Однако при ближайшем рассмотрении выясняется, что подобная концептуализация оставляет вещам ничуть не больше самостоятельности в качестве предметов исследования, чем их определение в категориях послушных и подручных объектов. Дело в том, что реквизит – это всегда знак, сообщение. А потому хоть флаг и не «поглощается» ритуалом парада так, как шариковая ручка «поглощается» практикой письма, но флагом его делает не материальность полотна и вещность древка, а все те же скрывающиеся за ним «символические отношения». Мы вновь вернулись к зиммелевской постановке вопроса о социальной логике вещей и предложенному им решению: социальное содержание самозаконно, материальная форма – нет. В терминах Гофмана: «…непрерывность характера обращения [с предметами] навязана нам не объективной непрерывностью существования материальных вещей, но нашими представлениями о непрерывности духовно-значимых предметов. Священные реликвии, сувениры, подарки и локоны волос на память поддерживают некую физическую непрерывность связи с тем, о чем напоминают. Но именно наши культурные верования и представления о преемственности ресурсов деятельности придают таким реликвиям известное эмоциональное значение, личностное звучание – так же, как эти верования „придают“ нам нашу личность»[16]. Социологизированная подобным образом вещь предстает в образе физического объекта, опутанного паутиной смыслов. В этом отношении к материальности социального мира еще раз проявляется сходство позиций И. Гофмана и Г. Зиммеля.

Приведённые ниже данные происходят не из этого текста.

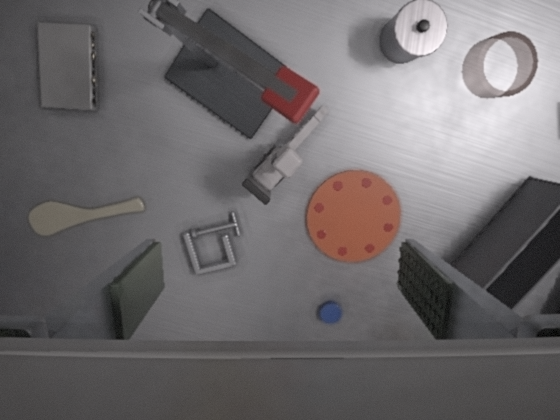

Импликация такого решения – требование охранять демаркационную линию между социальным и материальным. Фреймы, хотя и имеют материальные корреляты, нематериальны. Например, «игра в шахматы, – отмечает Гофман, – содержит два принципиально различающихся основания: одно полностью принадлежит физическому миру, где происходит пространственное перемещение материальных фигурок, другое относится непосредственно к социальному миру противоборствующих в игре сторон»[17]. Из чего следует, что противоборство сторон – социально, тогда как «простые» материальные фигурки требуют оживления, анимации, включения в игру, без которой они обречены оставаться «просто» кусочками материала разной формы. За этой демаркацией материального и социального угадывается неэксплицируемая исследовательская установка: материальное – «просто», социальное – «сложно». Материальные вещи суть «просто вещи» (mere things), они непроблематичны и требуют внимания лишь настолько, насколько являются ингредиентами сложной субстанции социального. Социальное самодостаточно (шахматный поединок может вестись вслепую, без досок и фигурок), материальному же требуется опора в мире социальных значений.